Savoy elevator (Section 36) was built along the Illinois Central—Canadian National railroad. Savoy Grain and Coal Company operated a wooden elevator, no longer standing, in 1913. Concrete silos of the present elevator are east of U.S. Route 45 but the elevator is no longer operating.

Staley's Station elevator (Section 16) was built along the Illinois Central—Canadian National east–west line. It was operating in 1913, but both the station and elevator are gone.

West Urbana Depot, later Champaign (Section 12). Mark Carley built a steam flouring mill, steam grain elevator and warehouse near the Illinois Central—Canadian National railroad in the mid–1850s.

===Public transit===
- Champaign–Urbana Mass Transit District

===Major highways===
- Interstate 57
- Interstate 72
- Interstate 74
- U.S. Route 45
- U.S. Route 150
- Illinois State Route 10

===Airports and landing strips===
- University of Illinois Heliport

==Demographics==
As of the 2020 census there were 11,264 people, 4,956 households, and 2,782 families residing in the township. The population density was 623.42 PD/sqmi. There were 5,091 housing units at an average density of 281.77 /sqmi. The racial makeup of the township was 69.72% White, 7.60% African American, 0.14% Native American, 14.49% Asian, 0.01% Pacific Islander, 1.21% from other races, and 6.84% from two or more races. Hispanic or Latino of any race were 4.00% of the population.

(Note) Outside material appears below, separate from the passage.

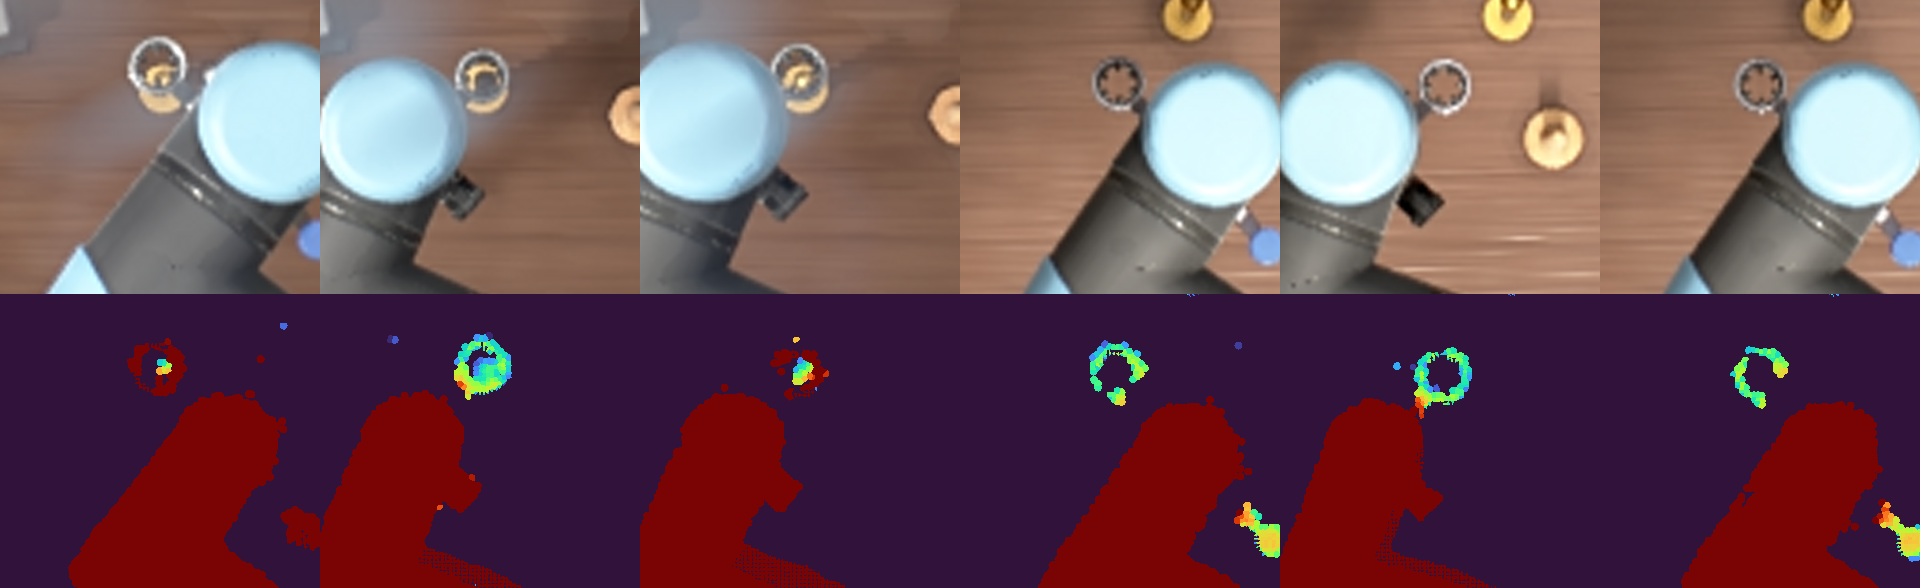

There were 4,956 households, out of which 26.50% had children under the age of 18 living with them, 50.28% were married couples living together, 4.30% had a female householder with no spouse present, and 43.87% were non-families. 34.20% of all households were made up of individuals, and 16.50% had someone living alone who was 65 years of age or older. The average household size was 2.29 and the average family size was 2.98.

The township's age distribution consisted of 20.5% under the age of 18, 6.5% from 18 to 24, 25.3% from 25 to 44, 23.3% from 45 to 64, and 24.4% who were 65 years of age or older. The median age was 43.0 years. For every 100 females, there were 83.6 males. For every 100 females age 18 and over, there were 83.7 males.

The median income for a household in the township was $80,313, and the median income for a family was $120,417. Males had a median income of $59,375 versus $46,437 for females. The per capita income for the township was $45,675. About 3.5% of families and 8.5% of the population were below the poverty line, including 7.3% of those under age 18 and 8.4% of those age 65 or over.

Historical population
| Census | Pop. | Note | %± |
| 2000 | 11,591 |  | — |
| 2010 | 10,834 |  | −6.5% |
| 2020 | 11,264 |  | 4.0% |
U.S. Decennial Census

== Economy ==

In addition to the University of Illinois, Champaign Township is also home to a Kraft Foods plant (and adjacent AC Humko plant). The township's major employers include The University of Illinois, Champaign Unit #4 School District, and Kraft Foods. Numerous township residents are also employed by Parkland College, Kirby Foods, Christie Clinic, Devonshire Group LLC, Amdocs, Hobbico and Horizon Hobby, all of which are in the adjacent city of Champaign, Illinois, as well as by Carle Clinic Association and Provena Health, located in nearby Urbana, Illinois.